In "Calculational Design of A Regular Model Checker by Abstract Interpretation" by Patrick Cousot (link), on page 15 it can be seen that to prove the completeness of regular model checking (Definition 12) with respect to model checking (Definition 7), Cousot is trying to prove this proposition in Lemma 15:
$$\{\underline \rho \} \times \mathcal{S}^* [ \mathsf{P}] \subseteq \mathsf{prefix}(\mathcal{S}^r[\mathsf{R}\bullet(?:\mathit{T})^*]) \Rightarrow \mathcal{S}^* [ \mathsf{P}] \subseteq \mathcal{M}[\mathsf{P}]\mathsf{R} $$
I think that the given proof does not prove this proposition, but it proves the reverse of this proposition instead, which has been proved in Lemma 14.
Does anyone agree with me? Or am I getting something wrong here?

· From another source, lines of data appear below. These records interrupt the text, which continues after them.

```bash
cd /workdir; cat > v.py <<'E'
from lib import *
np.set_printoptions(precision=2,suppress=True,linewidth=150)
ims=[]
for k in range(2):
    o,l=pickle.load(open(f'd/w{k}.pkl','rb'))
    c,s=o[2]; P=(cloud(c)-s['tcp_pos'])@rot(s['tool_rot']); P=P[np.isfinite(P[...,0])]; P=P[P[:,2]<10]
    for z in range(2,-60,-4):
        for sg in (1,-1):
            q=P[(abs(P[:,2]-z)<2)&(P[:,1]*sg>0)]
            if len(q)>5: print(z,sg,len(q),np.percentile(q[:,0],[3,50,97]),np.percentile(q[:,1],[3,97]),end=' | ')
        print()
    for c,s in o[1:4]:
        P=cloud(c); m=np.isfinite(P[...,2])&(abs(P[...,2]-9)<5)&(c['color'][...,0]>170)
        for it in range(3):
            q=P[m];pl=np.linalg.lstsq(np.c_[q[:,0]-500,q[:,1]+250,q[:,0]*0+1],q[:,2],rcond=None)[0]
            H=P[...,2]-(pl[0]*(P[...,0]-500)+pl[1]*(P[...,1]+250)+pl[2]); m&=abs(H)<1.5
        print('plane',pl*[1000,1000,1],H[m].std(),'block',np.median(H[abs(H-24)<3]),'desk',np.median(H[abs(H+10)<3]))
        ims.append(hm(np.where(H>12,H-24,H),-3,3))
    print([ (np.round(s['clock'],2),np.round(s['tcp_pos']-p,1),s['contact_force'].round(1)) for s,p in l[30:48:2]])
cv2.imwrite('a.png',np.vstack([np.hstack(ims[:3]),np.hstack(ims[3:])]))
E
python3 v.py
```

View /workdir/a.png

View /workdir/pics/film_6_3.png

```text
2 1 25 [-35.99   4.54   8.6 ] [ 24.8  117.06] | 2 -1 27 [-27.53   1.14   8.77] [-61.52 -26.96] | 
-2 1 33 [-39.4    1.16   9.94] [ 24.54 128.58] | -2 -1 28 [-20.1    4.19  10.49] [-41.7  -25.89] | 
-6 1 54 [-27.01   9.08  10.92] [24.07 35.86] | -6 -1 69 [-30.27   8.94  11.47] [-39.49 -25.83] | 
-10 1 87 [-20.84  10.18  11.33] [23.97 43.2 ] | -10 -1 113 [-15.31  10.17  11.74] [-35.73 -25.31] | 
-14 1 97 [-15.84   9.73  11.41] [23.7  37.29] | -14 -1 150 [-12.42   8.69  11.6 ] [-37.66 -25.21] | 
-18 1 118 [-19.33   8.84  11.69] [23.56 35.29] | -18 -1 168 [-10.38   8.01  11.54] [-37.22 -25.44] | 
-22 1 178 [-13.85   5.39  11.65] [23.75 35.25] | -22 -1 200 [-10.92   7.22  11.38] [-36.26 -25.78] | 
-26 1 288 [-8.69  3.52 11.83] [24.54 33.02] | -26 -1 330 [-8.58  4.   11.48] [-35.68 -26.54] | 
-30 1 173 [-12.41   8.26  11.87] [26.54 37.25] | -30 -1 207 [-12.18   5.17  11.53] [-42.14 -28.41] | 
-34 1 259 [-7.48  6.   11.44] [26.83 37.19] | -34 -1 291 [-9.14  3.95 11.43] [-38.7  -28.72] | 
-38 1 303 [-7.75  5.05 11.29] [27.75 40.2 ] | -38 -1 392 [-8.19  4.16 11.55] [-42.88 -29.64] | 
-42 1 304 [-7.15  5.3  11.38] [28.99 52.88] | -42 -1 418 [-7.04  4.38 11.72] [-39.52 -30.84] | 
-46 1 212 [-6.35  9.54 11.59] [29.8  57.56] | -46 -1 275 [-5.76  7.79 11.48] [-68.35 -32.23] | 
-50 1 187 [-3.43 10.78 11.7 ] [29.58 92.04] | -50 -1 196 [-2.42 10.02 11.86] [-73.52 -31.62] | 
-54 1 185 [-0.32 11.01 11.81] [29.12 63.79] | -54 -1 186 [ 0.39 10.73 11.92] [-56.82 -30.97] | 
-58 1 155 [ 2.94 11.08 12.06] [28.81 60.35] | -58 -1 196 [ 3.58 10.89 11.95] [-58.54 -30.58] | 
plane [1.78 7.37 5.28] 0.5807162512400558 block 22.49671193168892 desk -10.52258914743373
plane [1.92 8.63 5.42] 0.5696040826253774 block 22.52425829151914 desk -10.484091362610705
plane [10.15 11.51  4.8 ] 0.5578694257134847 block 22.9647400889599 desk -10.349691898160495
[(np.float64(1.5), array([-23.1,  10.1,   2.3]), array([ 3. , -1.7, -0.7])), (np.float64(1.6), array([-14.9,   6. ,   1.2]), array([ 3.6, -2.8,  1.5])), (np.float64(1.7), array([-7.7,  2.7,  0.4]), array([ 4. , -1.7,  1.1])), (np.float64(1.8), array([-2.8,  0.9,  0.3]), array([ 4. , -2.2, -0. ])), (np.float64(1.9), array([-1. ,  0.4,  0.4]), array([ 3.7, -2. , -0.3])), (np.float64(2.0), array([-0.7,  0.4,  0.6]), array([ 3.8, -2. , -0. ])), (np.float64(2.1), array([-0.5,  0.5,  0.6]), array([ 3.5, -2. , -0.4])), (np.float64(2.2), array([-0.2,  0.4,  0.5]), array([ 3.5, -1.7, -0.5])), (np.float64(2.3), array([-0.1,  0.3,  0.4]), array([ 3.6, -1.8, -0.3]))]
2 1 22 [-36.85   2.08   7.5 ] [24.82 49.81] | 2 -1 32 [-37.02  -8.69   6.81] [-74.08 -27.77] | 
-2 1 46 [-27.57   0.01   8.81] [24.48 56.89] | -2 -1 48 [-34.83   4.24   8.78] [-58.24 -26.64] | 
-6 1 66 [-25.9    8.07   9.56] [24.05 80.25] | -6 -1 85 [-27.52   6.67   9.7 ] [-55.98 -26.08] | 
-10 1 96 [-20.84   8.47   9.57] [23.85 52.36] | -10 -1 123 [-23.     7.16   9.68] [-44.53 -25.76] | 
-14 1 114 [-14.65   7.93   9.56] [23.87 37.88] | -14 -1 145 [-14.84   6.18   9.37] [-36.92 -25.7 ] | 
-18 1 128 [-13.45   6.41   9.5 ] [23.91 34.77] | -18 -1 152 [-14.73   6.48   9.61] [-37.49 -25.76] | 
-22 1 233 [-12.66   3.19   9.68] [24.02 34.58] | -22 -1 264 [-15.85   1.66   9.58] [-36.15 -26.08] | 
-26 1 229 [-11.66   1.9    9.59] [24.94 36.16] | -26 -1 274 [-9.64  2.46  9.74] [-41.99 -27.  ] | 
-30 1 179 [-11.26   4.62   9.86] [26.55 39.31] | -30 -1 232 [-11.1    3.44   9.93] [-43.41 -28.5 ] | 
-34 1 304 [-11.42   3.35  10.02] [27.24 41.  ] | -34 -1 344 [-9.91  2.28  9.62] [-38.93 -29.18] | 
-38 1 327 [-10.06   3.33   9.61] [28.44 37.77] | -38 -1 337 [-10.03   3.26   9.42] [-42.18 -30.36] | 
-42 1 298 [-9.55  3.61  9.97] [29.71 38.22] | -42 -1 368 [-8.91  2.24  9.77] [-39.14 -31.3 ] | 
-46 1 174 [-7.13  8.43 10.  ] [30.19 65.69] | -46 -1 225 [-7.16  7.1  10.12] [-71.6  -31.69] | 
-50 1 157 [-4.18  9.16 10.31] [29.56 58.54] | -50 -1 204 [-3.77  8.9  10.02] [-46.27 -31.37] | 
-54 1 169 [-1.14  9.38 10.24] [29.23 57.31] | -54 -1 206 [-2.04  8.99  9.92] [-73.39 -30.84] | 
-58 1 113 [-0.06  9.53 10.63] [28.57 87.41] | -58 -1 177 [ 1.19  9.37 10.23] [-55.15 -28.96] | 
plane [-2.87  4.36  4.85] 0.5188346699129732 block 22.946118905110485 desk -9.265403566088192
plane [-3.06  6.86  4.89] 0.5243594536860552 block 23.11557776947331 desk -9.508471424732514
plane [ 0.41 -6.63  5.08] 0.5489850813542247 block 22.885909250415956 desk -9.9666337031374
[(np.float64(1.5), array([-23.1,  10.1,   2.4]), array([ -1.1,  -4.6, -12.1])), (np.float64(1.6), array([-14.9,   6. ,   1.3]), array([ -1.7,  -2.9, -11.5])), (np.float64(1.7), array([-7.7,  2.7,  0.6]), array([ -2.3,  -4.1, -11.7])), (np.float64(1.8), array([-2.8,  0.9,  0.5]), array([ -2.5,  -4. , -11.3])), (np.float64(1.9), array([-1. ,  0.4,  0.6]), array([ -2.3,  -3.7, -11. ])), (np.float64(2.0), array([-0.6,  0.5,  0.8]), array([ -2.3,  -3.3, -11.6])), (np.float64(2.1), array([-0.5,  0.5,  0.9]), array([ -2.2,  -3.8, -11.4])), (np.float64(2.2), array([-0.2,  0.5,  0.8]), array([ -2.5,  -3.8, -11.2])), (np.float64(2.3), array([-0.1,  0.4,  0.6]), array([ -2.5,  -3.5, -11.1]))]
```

Also, I think that the statement of Lemma 14 is wrong. First, I have not seen the definition of $\mathcal{M}$ that does not take $\underline{\rho}$ (an initial environment) in the paper, and second, if we assume that $\mathcal{M}[\mathsf{P}] \mathsf{R}$ is an abbreviation of $\mathcal{M}[\mathsf{P}] \langle \underline{\rho}, \mathsf{R}\rangle$ (which is defined) then it should be considered that $\mathcal{M}[\mathsf{P}] \langle \underline{\rho}, \mathsf{R}\rangle$ contains $\pi$ (prefix traces) while $\mathsf{prefix}(\mathcal{S}^r [\mathsf{R}\bullet(?:\mathit{T})^*])$ contains $\langle \underline{\rho},\pi \rangle$ (pairs consisting of an initial environment and a prefix trace), so they are not comparable or in other words, the inclusion never holds.